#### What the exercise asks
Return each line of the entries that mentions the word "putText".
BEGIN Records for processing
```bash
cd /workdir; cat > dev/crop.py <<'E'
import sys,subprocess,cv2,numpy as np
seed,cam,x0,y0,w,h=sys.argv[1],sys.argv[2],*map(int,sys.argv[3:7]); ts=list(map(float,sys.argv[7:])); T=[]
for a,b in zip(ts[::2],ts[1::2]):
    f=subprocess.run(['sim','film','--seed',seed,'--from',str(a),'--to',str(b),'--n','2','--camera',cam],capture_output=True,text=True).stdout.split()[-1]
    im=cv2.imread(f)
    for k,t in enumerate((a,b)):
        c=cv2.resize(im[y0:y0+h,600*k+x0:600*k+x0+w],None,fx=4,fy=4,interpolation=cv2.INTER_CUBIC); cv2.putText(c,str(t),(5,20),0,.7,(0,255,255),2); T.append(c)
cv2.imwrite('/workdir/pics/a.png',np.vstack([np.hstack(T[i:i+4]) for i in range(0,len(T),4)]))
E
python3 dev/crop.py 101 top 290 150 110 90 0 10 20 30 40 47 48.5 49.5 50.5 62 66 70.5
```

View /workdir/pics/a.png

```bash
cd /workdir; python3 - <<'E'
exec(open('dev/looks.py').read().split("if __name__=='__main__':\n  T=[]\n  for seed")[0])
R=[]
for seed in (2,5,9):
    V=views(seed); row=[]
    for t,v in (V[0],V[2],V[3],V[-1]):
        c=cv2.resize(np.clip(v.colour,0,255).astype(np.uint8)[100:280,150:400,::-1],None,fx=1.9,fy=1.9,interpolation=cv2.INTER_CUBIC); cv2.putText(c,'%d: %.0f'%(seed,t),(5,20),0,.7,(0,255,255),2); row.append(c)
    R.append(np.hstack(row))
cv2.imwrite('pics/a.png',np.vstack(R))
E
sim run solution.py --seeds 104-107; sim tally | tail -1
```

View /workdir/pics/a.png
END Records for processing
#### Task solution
        c=cv2.resize(im[y0:y0+h,600*k+x0:600*k+x0+w],None,fx=4,fy=4,interpolation=cv2.INTER_CUBIC); cv2.putText(c,str(t),(5,20),0,.7,(0,255,255),2); T.append(c)
        c=cv2.resize(np.clip(v.colour,0,255).astype(np.uint8)[100:280,150:400,::-1],None,fx=1.9,fy=1.9,interpolation=cv2.INTER_CUBIC); cv2.putText(c,'%d: %.0f'%(seed,t),(5,20),0,.7,(0,255,255),2); row.append(c)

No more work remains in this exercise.